Whether during armed conflict or peacetime, children have the rights to protection, freedom from violence and exploitation and to a safe and supportive environment. It is imperative that a safe and conducive environment needs to be created and maintained for children to enable them to grow, develop and mature properly during the period of their childhood.
Zaitun is a midwife in Juba Teaching hospital, South Sudan. She will not go to sleep while on night duty and will move around the wards throughout to check on the mothers. She can attend to almost 6 mothers a night. Meaning by the end of the year she will have taken care of more than 2,000 mothers and their children.

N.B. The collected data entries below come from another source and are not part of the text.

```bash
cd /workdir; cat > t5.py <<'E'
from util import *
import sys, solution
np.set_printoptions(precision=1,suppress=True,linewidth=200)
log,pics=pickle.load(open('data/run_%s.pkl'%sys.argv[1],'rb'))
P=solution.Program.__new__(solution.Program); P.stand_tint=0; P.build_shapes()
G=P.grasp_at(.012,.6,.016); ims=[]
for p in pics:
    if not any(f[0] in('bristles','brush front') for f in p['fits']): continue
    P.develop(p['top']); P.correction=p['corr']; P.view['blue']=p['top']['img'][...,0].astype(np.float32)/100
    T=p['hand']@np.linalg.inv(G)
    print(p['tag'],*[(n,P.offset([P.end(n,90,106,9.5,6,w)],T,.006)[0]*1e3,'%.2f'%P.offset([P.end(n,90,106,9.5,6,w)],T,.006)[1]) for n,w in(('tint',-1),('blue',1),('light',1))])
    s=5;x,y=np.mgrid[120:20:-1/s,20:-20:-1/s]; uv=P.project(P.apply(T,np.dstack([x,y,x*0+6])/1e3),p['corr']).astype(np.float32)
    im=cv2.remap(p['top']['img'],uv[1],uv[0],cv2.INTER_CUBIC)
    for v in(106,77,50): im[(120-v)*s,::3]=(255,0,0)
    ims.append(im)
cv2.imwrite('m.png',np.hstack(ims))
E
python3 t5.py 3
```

John Kavoo, a boy from Dagoretti: “I never thought I could ever get this far. I had given up on life, but today I have dreams. It’s hard to think about my life before. I grew up on the streets, sleeping on the pavement, eating from the rubbish dump. I was addicted to drugs and survived through petty crimes. I wasn’t a troublemaker by choice though. At just ten years old I started working, selling recycled paper to help mum support our family. We lived in a one-roomed hut in a slum in Nairobi. I had never gone to school. Being young and naïve I got involved with a group of boys who introduced me to drugs that helped me escape the reality of my life. Within a month, I was addicted and couldn’t return home – I was too ashamed.
Those years on the street taught me to trust no-one. I became a loner, even though I wasn’t alone – there are 250,000 children on the streets in Kenya and 12,000 in Dagoretti alone. And society hates us all. But one Saturday afternoon, after two years on the street, an Amref social worker, Nicholas Kiema, challenged me and a group of mates to a game of football. We loved football and the offer was too tempting. I liked Kiema and slowly began to trust him. When he suggested that we come to the project for help, I agreed. Slowly, I stopped sniffing glue, and I joined the project’s theatre group which taught me discipline and self-confidence. I eventually went home, and have trained as a mechanic. One day I will run my own garage.”